The decision was 2-1. The judges voting against the Govt (Smith and Davis)seemed to focus on the narrow requirements for a stay pending appeal and on the Govt's burden of showing a significant likelihood of harm if the stay were not granted. Judge Smith also stung the Govt's lawyer on 2 points: He led the Govt to admit tepidly that the economic harm to citizens was not really the Govt's problem in deciding whether to suspend drilling, and he was openly skeptical when the Govt's lawyer said that the threatened "second moratorium" had nothing to do with what the court would decide about the stay.
The dissenting judge, Dennis, seemed to care more about the Govt's likely success on appeal, which is another factor relevant to a stay. He did not seem especially fond of the Govt's expansive drill ban as a matter of good policy, but he put a lot of weight on the discretion afforded by the law to the Secretary of the Interior, and he harped a bit on the Govt's ownership and sovereignty over the outer continental shelf. Judge Davis also tested the plaintiff's on the extent of the Govt's authority. The plaintiffs conceded the Govt's general authority but were steadfast in arguing that the Govt. had not followed it own rules before imposing an unreasonable blanket drilling ban. At the end of the argument it seemed likely that there would be a 2-1 win for the plaintiffs. (There were many more Qs and As that I could discuss if I had more time.)
Afterward, Gov Jindal, who attended the argument, held a press conference in the shady square in front of our office building and made what I thought were very well reasoned arguments against the blanket ban. He emphasized that the State was in favor of essentially any other steps the US Govt wanted to take, except the thoughtless overbroad moratorium that is putting thousands out of work. He criticized the offers of temporary unemployment aid and BP aid saying that most people just wanted to get back to their jobs and not have to go to BP and the US for handouts. He offered to work with the US Govt to come to a more effective and less harmful solution. As I said, I thought his remarks were excellent. (I get the idea that the Secretary of the Interior is only interested in showing who's boss.)

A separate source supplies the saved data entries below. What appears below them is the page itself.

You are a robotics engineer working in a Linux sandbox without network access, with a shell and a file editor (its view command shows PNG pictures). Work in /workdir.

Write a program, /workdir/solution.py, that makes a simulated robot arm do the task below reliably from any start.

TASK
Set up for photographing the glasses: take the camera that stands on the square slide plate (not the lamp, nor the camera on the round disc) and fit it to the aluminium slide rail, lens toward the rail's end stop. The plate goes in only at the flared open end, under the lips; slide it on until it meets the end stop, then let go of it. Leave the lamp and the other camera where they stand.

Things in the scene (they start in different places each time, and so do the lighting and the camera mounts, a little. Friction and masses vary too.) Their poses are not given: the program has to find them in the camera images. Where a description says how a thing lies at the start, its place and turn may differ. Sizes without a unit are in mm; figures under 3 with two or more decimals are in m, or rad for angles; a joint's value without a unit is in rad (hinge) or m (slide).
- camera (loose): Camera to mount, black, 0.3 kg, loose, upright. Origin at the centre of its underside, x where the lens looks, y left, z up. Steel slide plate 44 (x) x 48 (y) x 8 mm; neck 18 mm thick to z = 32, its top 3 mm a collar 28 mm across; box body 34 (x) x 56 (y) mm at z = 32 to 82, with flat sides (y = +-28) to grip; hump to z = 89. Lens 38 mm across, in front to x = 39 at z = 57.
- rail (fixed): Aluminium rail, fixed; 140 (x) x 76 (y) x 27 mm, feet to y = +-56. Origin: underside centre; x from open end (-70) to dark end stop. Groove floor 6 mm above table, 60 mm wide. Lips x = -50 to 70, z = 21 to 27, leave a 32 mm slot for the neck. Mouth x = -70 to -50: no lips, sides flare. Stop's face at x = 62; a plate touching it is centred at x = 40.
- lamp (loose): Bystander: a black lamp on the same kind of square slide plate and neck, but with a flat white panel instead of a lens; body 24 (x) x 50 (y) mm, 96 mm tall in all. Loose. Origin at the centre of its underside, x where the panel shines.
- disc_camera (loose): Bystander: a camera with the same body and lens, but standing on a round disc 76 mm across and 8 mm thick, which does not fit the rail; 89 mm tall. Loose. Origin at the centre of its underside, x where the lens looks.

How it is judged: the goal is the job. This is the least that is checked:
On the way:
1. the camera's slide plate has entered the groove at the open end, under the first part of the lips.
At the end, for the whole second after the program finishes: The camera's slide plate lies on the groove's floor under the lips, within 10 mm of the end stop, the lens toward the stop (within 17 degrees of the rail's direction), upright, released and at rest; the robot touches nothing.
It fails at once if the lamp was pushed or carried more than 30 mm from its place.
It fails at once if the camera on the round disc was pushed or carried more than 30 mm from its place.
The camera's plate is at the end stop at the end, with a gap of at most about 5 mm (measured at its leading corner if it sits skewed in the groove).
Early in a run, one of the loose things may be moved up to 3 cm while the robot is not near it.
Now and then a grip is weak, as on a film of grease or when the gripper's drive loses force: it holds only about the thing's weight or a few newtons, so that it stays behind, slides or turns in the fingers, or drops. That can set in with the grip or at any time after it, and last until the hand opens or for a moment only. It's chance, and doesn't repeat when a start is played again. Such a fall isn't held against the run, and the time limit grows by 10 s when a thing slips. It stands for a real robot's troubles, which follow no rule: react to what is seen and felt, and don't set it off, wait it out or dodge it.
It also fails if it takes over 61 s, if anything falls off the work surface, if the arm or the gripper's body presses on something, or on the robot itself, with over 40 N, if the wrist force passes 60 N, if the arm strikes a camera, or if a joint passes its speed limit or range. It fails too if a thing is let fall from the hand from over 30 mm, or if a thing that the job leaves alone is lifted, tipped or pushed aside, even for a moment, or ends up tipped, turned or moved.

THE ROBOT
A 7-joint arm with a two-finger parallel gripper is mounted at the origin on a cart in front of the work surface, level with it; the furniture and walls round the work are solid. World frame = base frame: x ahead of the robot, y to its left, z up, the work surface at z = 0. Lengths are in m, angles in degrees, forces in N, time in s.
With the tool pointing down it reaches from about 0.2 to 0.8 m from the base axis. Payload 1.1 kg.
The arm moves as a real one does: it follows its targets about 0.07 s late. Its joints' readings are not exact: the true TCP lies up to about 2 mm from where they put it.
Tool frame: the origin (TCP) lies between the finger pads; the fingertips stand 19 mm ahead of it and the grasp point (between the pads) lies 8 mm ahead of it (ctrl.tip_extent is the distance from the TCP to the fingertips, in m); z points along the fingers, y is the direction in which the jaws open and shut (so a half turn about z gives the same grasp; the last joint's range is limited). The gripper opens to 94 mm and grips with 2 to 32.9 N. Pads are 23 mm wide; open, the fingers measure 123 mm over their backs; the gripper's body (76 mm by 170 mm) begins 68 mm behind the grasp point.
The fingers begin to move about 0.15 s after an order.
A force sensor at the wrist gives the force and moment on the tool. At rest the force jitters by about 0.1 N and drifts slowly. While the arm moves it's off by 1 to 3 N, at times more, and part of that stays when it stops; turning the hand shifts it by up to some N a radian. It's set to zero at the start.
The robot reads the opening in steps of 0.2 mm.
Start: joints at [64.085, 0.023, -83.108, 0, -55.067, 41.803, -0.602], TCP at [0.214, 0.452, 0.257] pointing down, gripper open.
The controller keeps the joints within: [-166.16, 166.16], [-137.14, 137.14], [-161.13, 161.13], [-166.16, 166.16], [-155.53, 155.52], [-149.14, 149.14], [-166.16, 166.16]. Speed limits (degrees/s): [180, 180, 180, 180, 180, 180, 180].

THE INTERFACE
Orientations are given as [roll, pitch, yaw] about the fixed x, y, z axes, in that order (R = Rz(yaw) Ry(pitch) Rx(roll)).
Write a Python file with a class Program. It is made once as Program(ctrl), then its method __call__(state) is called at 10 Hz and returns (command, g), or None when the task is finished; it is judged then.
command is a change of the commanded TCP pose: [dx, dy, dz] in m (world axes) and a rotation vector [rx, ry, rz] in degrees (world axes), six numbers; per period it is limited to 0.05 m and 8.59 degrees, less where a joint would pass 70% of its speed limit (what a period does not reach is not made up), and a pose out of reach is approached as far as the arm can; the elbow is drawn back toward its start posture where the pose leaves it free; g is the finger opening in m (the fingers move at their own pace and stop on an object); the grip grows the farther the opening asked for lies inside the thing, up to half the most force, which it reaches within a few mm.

As for the merits of the appeal to be heard later (by another panel, I think), I'm not too optimistic for the plaintiffs. The law doesn't generally prevent the Govt from making bad policy - as is readily apparent to anyone who's read a newspaper in the last 50 years. Rather, the relevant law in this case - as I understand it - is that the Govt, specifically the Secy of the Interior, is barred only from acting in an arbitrary and capricious manner. That gives the Govt lots of deference to make policy decisions. And while Judge Feldman's injunction opinion looks pretty sound to me, you just never know how far the Govt's deference will be stretched by a panel of appellate judges.